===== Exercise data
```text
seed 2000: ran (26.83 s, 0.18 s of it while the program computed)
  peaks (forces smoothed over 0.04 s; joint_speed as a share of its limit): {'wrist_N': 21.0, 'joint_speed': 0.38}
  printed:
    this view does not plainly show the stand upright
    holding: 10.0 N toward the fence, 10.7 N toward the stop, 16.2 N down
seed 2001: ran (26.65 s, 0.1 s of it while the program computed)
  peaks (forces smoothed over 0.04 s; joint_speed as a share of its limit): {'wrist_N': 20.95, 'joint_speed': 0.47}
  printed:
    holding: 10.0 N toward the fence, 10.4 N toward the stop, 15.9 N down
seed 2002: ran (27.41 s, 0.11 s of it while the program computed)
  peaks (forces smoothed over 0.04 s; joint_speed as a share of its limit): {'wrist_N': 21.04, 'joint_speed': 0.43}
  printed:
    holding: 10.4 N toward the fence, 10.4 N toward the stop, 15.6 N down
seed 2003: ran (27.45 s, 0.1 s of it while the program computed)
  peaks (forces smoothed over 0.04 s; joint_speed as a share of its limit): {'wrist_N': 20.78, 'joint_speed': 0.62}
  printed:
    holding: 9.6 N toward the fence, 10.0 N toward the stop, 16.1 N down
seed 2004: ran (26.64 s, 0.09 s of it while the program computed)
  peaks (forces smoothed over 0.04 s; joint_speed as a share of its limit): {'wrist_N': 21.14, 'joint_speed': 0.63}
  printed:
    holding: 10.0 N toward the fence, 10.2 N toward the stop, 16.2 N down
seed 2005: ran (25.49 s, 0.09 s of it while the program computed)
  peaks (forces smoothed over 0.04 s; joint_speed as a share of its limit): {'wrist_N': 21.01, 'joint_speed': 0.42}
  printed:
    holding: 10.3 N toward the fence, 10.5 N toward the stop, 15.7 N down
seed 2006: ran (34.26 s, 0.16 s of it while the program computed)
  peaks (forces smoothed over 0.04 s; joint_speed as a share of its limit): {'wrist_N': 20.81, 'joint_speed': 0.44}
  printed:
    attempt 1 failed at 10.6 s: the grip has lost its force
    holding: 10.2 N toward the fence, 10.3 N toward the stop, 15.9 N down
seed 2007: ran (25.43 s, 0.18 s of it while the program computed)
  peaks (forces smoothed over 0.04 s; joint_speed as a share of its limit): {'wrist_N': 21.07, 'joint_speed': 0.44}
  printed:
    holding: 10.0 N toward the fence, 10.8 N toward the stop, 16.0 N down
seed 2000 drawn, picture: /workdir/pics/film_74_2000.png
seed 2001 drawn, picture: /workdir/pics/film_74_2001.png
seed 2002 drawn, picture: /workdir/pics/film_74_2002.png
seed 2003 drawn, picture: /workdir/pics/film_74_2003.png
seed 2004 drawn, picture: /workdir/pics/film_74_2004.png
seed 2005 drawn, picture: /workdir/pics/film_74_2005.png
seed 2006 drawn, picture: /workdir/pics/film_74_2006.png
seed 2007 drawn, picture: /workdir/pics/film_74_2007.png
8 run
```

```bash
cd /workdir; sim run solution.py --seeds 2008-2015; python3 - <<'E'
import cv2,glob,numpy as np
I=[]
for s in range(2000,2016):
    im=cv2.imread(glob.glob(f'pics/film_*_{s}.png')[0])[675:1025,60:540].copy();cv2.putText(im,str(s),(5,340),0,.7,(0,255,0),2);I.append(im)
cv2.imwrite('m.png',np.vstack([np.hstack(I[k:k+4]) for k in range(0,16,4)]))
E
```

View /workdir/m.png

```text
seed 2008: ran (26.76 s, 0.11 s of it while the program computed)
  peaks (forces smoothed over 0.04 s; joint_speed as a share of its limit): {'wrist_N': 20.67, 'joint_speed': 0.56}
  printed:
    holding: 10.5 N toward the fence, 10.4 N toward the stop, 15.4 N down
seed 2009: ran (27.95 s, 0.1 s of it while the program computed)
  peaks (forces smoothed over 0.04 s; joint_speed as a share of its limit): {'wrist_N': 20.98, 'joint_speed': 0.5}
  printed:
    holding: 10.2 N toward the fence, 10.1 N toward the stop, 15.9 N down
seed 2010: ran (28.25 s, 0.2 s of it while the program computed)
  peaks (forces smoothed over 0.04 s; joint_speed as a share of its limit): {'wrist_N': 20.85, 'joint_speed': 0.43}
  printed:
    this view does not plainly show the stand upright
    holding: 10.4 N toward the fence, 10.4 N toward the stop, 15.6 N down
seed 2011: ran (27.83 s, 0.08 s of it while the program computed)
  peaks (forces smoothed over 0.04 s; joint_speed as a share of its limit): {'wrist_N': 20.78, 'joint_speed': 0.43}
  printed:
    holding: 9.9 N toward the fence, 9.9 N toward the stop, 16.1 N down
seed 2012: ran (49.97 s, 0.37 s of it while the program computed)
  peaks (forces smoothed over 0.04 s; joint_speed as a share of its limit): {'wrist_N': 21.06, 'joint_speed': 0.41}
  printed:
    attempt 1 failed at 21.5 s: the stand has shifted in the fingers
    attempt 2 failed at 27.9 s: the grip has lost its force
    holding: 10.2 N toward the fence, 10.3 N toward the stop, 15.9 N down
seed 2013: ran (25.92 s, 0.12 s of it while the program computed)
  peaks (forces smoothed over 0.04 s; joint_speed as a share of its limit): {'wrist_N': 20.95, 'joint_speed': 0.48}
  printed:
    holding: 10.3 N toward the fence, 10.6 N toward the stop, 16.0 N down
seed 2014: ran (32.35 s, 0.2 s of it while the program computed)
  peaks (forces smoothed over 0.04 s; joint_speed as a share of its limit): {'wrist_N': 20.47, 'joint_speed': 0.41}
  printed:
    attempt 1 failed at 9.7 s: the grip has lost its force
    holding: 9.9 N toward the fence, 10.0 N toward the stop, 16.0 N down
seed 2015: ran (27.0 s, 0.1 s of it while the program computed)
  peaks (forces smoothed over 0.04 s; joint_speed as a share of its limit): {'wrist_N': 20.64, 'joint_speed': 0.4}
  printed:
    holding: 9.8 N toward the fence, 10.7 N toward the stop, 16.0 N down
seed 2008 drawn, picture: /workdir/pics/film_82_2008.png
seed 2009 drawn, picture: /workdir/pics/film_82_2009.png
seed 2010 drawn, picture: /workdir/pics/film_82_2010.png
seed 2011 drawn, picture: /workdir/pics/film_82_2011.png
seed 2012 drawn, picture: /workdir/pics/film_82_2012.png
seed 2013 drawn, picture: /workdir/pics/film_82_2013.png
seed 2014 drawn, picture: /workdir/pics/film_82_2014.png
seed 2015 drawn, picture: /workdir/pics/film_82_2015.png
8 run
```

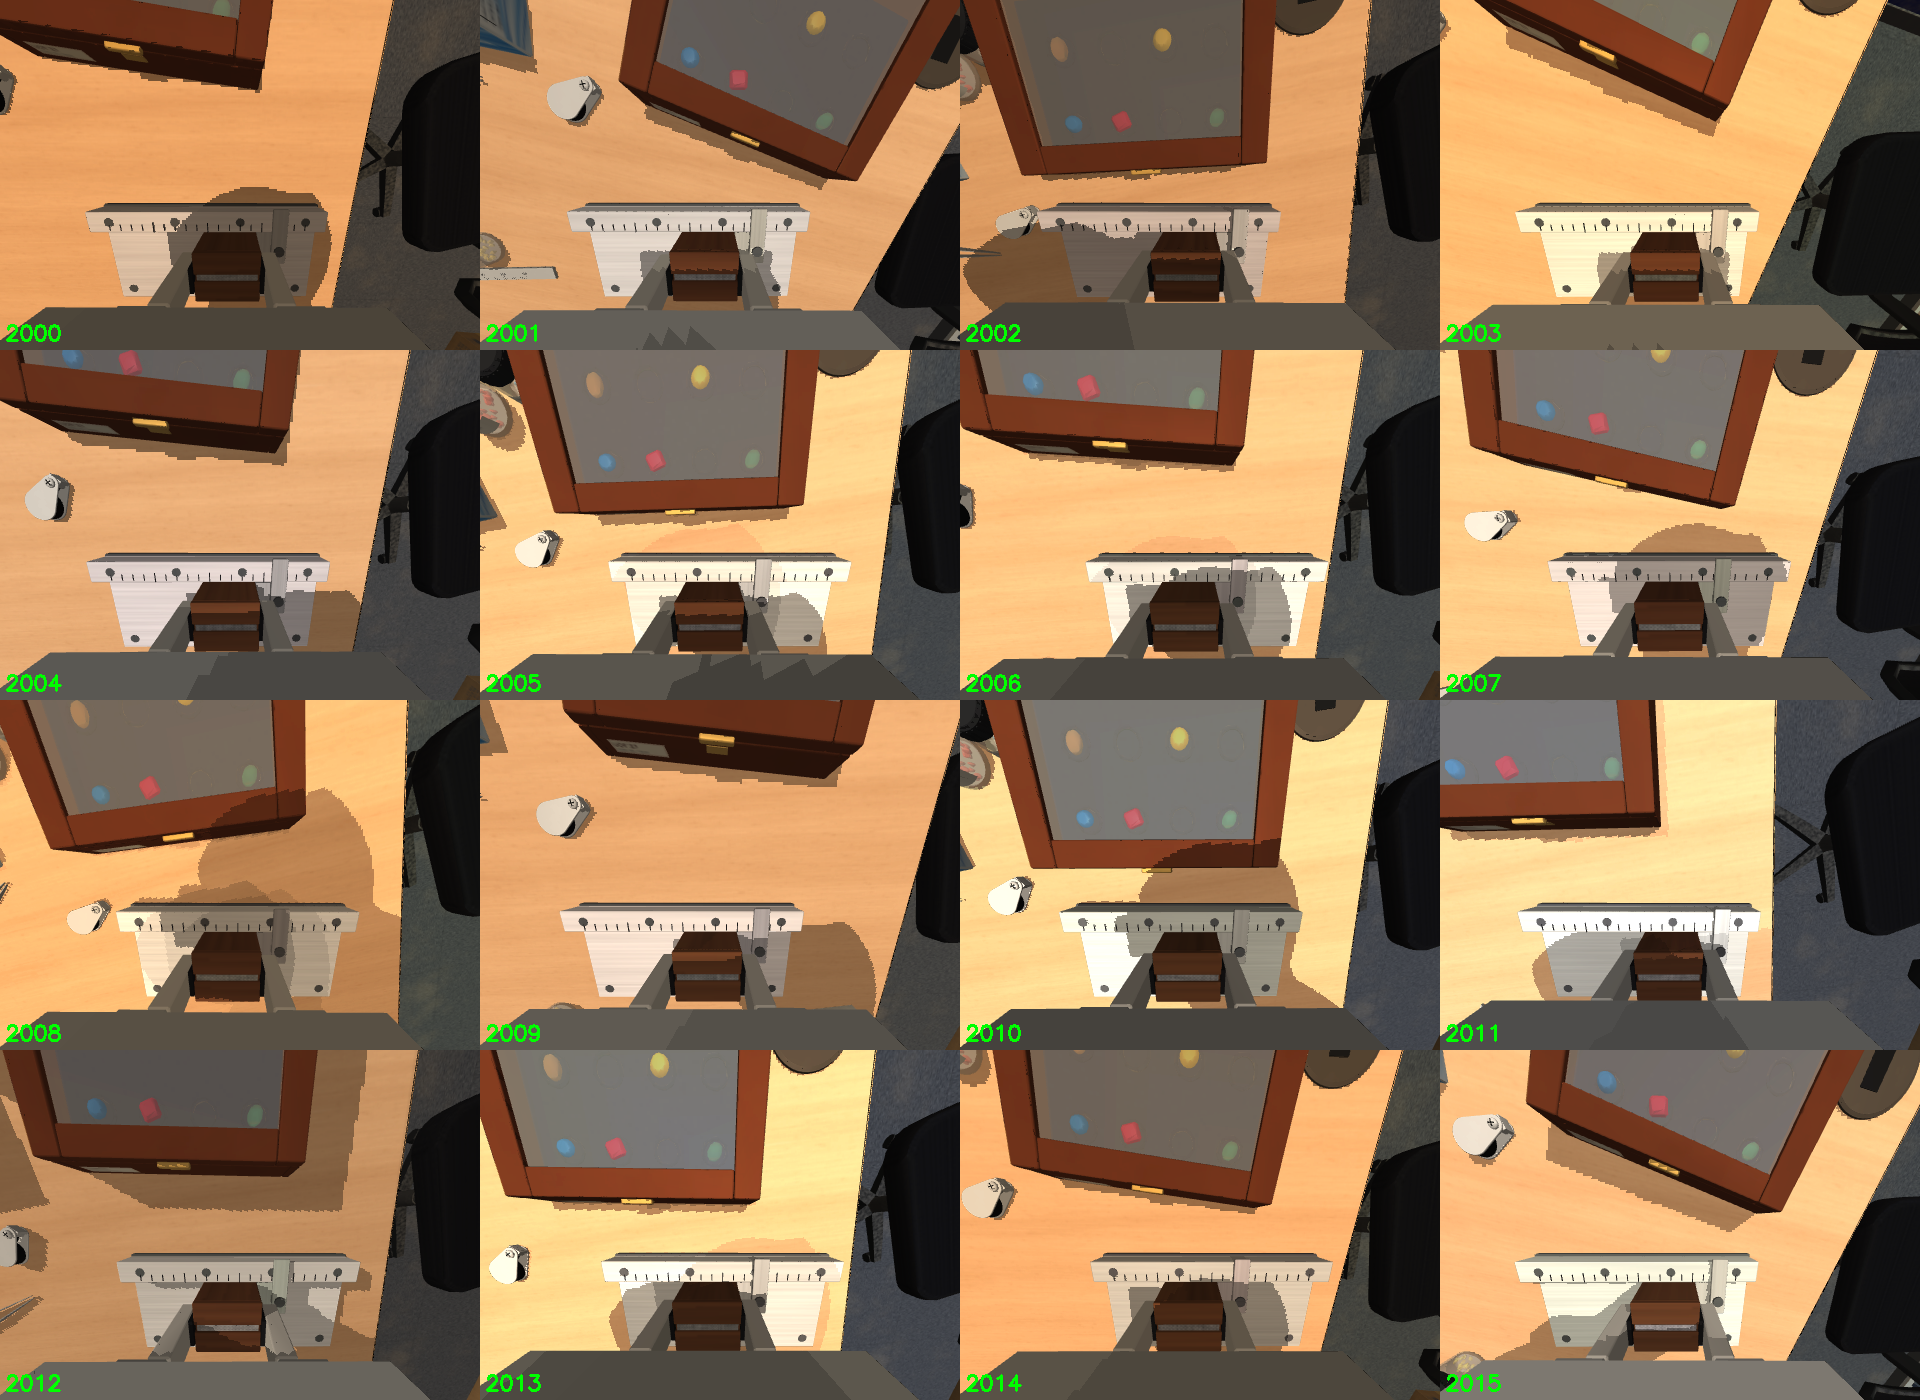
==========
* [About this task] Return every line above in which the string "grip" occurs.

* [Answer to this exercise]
    attempt 1 failed at 10.6 s: the grip has lost its force
    attempt 2 failed at 27.9 s: the grip has lost its force
    attempt 1 failed at 9.7 s: the grip has lost its force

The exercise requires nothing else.